The big issue is how fast costs grow for the enrollees. With the inflation and age adjustment, the premium support payments will increase at a rate far below today’s relentless escalation of 7% or so a year. The success of the Federal Employees plan is highly encouraging. Its costs are growing at a rate that’s 2% lower than medical inflation in the private sector.
Even if the Ryan plan matches that success, Americans will no longer get more than 70% of their Medicare costs paid by the government. Retirees are bound to pay a much bigger share of their own medical costs. More and more seniors will choose high deductible plans, and HMO or PPO-style programs that limit choices of doctors.

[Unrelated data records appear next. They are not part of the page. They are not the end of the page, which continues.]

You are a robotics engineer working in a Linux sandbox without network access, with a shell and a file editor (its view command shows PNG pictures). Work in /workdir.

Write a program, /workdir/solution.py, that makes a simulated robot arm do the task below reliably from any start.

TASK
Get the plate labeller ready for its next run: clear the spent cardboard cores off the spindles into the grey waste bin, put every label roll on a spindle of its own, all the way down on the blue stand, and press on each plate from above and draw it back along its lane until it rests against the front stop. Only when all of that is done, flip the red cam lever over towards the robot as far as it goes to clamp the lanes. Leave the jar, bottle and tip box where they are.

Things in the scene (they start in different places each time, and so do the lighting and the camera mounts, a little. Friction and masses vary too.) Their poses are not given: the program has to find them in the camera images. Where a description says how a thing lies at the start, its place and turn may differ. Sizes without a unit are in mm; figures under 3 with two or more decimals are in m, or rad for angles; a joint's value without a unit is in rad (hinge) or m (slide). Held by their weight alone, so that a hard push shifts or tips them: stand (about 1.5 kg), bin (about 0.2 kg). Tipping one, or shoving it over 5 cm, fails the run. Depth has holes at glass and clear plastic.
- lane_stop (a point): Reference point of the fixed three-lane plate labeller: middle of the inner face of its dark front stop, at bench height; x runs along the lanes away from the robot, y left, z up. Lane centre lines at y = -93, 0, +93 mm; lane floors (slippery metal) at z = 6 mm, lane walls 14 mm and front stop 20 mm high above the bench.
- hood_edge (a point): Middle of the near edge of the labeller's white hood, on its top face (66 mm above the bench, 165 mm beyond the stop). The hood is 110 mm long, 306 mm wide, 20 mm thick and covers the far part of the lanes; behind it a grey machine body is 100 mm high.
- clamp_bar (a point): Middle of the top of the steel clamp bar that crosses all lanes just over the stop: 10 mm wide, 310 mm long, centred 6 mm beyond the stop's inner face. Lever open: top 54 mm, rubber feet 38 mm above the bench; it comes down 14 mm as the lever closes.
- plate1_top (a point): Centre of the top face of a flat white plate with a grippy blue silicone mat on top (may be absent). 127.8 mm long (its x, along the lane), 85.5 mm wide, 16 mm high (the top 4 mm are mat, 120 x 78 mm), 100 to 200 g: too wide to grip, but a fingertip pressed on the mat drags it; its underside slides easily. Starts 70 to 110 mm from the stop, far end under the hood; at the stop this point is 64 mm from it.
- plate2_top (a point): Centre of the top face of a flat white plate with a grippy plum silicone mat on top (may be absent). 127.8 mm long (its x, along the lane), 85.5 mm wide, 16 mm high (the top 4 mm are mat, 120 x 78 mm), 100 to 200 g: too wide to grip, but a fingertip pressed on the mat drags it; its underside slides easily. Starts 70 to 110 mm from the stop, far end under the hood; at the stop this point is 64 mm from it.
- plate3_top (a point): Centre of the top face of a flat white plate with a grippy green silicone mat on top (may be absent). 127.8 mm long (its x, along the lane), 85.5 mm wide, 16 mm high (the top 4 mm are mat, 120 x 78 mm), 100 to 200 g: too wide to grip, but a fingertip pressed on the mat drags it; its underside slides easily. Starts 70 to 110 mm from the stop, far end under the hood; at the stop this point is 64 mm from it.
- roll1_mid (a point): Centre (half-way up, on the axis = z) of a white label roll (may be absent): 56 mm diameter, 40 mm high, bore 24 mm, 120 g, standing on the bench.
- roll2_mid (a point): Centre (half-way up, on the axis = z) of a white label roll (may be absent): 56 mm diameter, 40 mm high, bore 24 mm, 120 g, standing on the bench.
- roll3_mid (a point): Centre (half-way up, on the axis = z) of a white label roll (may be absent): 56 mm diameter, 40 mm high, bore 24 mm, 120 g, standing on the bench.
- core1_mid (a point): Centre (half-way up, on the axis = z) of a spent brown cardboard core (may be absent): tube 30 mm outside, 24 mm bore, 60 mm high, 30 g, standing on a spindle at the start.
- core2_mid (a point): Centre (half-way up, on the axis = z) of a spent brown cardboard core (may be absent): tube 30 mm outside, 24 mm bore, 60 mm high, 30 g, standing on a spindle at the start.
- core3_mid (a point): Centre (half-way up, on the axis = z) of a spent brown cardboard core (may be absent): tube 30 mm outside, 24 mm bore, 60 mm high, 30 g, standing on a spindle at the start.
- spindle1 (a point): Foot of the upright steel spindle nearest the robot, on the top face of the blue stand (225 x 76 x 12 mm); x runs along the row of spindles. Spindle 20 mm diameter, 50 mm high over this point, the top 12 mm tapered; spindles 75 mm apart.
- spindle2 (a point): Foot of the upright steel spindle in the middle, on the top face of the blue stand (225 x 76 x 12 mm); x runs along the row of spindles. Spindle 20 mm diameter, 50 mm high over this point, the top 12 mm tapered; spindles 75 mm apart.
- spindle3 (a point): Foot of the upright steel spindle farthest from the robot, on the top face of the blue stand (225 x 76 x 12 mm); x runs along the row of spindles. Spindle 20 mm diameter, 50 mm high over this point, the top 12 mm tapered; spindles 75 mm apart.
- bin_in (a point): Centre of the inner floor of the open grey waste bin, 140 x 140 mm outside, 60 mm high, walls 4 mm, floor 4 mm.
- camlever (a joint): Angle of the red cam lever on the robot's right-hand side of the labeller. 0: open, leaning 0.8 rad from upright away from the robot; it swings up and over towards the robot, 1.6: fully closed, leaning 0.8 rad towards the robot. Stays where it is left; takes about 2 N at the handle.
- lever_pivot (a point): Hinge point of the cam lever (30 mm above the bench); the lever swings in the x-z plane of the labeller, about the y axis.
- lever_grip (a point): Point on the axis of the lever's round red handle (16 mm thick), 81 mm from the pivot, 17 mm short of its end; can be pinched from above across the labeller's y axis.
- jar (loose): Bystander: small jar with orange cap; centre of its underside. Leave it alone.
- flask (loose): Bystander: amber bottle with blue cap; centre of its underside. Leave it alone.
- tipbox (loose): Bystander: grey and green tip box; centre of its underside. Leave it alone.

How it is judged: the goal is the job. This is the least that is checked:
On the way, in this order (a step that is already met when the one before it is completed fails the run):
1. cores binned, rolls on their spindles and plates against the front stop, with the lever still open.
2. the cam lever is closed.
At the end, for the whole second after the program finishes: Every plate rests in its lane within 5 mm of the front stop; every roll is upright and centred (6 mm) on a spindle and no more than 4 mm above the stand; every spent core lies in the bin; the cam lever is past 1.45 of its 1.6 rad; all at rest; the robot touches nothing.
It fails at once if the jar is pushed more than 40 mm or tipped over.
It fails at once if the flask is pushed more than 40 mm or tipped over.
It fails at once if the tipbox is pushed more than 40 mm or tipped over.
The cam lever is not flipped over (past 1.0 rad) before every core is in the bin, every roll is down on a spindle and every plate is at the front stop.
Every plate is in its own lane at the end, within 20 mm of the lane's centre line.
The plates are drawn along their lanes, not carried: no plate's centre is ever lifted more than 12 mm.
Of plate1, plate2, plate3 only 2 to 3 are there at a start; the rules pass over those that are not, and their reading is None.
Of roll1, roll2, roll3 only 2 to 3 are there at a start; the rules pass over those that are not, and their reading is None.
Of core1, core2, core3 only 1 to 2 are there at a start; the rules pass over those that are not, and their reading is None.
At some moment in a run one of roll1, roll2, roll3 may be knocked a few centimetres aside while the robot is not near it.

Still, the rise in costs for the elderly could prove far less than the giant annual increases we’re experiencing today. We’ve simply never seen a competitive environment like the one in the Ryan blueprint. “The Obama plan is all about price controls,” says Joseph Antos, an economist at the American Enterprise Institute. “Ryan’s is all about unleashing the market.”
The Ryan plan has another major strength: It will stop heaping a bigger and bigger Medicare burden onto younger taxpayers. Ryan is making a bold, wrenching choice that wins because it’s less painful than all the others.